A Deeper Dive into Knowledge Graphs

These digital tools have the potential to transform patient care by tapping data resources rarely used in routine medical practice.

By John Halamka, M.D., Diercks President, Mayo Clinic Platform and Paul Cerrato, MA, senior research analyst and communications specialist, Mayo Clinic Platform

Information overload continues to vex clinicians. The sheer quantity of data available in a patient’s EHR alone makes it almost impossible to obtain a comprehensive picture of their condition. And while AI-enabled algorithms are helping to summarize these reports, it’s not enough. One solution is to develop a visualization system that quickly puts all the patient’s most important information at a clinician’s fingertips. That information needs to include not just content from the EHR but details on their genetic make-up, environmental exposure to toxins, input from wearables, published systematic reviews and meta-analysis, and so much more. That’s exactly what knowledge graphs (KGs) are designed to do. The latest research demonstrates that these tools are accomplishing that feat.

As we explained in an earlier column, a KG is “a network of real-world entities—i.e. objects, events, situations, or concepts—and illustrates the relationship between them. This information is usually stored in a graph database and visualized as a graph structure, prompting the term knowledge graph.”  These visualization tools have a long history in healthcare, dating back to the famous graphic created by the English physician John Snow in the 1800s. As figure 1 illustrates, he was able to link cholera outbreaks to water pumping stations in London. That connection became crystal clear when one looked at his map. The areas in the city circled in red represented the greatest number of cholera cases, most of which clustered around the Broad Street pump, circled in green. 

Figure 1

The cause/effect relationship between microbe-saturated water and cholera may be obvious to 21^st century clinicians, but to Dr Snow’s colleagues, it was a revelation. Similarly, clinicians and researchers who are deploying knowledge graphs are seeing hidden insights that are having an impact on patient care.

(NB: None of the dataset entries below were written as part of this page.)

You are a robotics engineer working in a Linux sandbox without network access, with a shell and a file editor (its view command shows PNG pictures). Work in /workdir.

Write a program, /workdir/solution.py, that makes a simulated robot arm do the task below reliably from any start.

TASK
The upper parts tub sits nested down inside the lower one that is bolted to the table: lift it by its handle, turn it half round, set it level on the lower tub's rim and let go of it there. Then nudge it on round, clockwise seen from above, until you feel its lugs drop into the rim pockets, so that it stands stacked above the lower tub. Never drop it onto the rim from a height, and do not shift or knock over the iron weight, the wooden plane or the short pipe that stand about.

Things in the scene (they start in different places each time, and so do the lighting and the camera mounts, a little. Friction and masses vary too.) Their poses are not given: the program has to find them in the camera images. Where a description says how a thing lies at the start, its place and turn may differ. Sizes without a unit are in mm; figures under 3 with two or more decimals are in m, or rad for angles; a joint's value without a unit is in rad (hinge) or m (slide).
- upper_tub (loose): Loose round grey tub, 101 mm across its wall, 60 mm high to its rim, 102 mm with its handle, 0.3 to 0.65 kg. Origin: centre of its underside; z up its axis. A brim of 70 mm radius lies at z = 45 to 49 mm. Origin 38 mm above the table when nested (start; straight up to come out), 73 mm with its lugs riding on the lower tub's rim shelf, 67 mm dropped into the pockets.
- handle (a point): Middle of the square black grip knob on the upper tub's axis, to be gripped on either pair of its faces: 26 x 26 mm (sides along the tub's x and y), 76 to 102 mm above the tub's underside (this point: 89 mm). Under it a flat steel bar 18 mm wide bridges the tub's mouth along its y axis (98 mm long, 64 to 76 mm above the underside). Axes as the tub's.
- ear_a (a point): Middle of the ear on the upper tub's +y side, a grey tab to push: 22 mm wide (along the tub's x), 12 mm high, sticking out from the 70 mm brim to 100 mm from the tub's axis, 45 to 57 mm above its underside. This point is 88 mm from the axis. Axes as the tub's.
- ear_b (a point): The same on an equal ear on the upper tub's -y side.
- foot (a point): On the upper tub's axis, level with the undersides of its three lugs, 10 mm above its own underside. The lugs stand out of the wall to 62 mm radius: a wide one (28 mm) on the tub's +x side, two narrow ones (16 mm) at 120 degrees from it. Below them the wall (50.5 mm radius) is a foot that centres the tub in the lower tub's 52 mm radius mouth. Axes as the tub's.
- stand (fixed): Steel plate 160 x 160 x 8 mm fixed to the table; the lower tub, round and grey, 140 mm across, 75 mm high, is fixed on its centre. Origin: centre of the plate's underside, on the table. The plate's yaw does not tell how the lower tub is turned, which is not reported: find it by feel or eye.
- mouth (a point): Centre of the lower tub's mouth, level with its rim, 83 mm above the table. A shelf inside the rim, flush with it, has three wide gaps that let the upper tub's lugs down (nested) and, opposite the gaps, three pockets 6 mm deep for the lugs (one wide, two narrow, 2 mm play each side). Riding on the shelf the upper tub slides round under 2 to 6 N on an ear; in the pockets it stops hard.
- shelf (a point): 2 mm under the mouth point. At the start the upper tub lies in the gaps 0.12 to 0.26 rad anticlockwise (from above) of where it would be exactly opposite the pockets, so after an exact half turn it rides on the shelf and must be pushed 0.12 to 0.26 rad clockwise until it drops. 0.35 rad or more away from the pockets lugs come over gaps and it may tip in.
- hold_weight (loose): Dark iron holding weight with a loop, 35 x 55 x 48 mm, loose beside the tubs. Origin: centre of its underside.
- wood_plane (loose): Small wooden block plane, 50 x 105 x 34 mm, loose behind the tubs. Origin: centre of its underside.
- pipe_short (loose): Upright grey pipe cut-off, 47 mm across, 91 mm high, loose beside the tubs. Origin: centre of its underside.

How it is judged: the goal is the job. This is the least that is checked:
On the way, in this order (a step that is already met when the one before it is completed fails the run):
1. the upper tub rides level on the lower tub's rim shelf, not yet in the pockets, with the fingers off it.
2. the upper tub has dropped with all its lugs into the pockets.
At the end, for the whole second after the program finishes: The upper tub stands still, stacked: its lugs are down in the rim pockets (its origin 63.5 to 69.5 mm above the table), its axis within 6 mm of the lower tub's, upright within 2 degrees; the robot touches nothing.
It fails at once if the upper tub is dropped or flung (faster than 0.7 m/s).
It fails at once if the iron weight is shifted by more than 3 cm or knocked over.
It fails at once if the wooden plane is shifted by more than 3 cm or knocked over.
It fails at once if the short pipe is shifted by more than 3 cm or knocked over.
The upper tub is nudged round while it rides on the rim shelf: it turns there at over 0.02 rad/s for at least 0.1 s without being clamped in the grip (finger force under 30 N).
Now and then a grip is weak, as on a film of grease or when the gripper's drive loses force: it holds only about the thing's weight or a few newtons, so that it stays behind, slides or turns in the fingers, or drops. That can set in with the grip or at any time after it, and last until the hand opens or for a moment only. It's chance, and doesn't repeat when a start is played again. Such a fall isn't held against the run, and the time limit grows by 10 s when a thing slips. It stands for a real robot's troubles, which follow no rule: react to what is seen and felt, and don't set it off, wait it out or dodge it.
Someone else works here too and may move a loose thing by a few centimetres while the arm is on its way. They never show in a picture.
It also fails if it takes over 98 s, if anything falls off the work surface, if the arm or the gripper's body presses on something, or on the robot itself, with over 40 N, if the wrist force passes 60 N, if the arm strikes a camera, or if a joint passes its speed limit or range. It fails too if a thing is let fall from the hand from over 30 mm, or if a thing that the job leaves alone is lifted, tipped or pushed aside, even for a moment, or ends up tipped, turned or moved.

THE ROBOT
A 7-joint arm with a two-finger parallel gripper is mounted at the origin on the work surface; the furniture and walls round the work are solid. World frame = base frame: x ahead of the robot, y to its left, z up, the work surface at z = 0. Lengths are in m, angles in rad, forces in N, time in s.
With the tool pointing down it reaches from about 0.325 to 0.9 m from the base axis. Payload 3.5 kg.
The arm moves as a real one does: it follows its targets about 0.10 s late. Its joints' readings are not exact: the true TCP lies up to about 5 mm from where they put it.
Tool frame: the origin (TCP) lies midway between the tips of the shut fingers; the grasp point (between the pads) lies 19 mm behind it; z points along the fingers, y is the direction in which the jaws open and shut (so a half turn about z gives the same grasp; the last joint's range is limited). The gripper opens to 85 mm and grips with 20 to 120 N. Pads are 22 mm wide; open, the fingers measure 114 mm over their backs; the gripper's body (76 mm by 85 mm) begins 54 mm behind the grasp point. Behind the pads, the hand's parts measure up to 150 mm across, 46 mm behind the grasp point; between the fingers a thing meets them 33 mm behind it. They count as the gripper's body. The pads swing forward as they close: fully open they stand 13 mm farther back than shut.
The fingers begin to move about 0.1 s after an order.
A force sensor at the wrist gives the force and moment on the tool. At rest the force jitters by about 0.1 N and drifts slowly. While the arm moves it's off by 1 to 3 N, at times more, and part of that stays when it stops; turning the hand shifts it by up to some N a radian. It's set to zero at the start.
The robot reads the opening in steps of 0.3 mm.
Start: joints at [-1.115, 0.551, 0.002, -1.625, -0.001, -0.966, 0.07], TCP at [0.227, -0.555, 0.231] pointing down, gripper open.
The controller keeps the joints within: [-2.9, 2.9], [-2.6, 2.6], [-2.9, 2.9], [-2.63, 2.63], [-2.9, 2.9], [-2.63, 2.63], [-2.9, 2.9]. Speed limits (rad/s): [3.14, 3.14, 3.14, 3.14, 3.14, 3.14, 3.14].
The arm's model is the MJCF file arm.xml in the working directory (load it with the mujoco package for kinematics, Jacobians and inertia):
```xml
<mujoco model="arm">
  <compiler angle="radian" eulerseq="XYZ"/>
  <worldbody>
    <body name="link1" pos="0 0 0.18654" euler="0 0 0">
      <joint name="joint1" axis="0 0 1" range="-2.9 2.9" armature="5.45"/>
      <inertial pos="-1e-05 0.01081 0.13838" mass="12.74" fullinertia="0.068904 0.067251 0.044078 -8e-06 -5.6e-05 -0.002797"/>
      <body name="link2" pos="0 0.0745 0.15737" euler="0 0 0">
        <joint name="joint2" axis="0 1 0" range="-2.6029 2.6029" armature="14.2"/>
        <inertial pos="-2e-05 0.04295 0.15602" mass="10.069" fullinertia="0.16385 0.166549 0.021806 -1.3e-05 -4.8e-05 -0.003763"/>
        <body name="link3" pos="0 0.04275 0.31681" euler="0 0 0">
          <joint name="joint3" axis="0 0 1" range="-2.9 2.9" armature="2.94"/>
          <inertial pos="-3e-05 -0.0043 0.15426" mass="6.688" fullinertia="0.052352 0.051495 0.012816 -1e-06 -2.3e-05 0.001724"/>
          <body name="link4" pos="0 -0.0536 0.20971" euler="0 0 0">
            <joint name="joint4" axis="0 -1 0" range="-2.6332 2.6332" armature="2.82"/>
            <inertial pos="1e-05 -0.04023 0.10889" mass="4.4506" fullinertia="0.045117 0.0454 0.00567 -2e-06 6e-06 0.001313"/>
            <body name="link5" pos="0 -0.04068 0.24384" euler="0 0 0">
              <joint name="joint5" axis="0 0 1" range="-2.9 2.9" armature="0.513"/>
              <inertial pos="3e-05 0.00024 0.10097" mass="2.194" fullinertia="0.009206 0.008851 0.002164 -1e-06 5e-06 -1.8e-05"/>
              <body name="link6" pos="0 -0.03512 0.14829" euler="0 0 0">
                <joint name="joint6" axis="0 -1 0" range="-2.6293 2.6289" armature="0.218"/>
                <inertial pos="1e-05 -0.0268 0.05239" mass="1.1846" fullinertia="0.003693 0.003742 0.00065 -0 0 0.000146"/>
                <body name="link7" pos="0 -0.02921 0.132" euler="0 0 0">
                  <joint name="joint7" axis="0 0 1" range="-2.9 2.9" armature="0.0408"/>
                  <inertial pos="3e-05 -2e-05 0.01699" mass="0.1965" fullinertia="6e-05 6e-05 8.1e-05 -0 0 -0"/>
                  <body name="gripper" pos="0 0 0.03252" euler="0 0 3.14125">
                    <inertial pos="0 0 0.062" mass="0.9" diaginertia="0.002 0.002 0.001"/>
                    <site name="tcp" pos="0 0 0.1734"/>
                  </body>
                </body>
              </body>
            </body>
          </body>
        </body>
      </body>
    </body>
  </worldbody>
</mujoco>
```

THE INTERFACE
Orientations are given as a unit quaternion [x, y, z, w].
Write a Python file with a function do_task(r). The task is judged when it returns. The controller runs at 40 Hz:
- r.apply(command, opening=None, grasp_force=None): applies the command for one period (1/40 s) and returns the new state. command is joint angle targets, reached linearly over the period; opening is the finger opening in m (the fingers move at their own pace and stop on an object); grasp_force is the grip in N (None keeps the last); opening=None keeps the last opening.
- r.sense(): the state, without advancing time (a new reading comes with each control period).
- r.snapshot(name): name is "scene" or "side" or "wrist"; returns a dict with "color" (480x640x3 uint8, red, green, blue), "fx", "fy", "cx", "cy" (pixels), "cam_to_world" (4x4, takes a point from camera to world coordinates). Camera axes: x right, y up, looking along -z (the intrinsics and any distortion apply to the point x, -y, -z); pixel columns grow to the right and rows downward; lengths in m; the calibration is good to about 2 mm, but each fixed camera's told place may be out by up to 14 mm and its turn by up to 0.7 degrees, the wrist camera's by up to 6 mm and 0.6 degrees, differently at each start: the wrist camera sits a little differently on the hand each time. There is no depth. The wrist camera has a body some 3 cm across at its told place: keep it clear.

To date, there’s evidence to show that KGs are playing an important role in repurposing drugs so that they can be used to treat conditions for which they were not originally approved for. They can also improve clinical decision support when linked to EHR data, enabling them to detect hidden patterns, which in turn improve diagnostic predictions and treatment options. There’s also reason to believe KGs can support precision medicine and contribute to clinical research by generating better hypotheses and improving the reasoning process.

These impressive accomplishments take advantage of a KG’s basic structure, which includes nodes, edges, and labels—the so-called triple. As figure 2 illustrates, nodes can include various types of data, including disease phenotypes, exposure to specific environmental factors, drugs, and diet; edges represent the relationships between these nodes, and labels can be the text used to explain the relationships. They can be as simple as a caption for a table or be more complex, referring to variables plotted on an X and Y axis.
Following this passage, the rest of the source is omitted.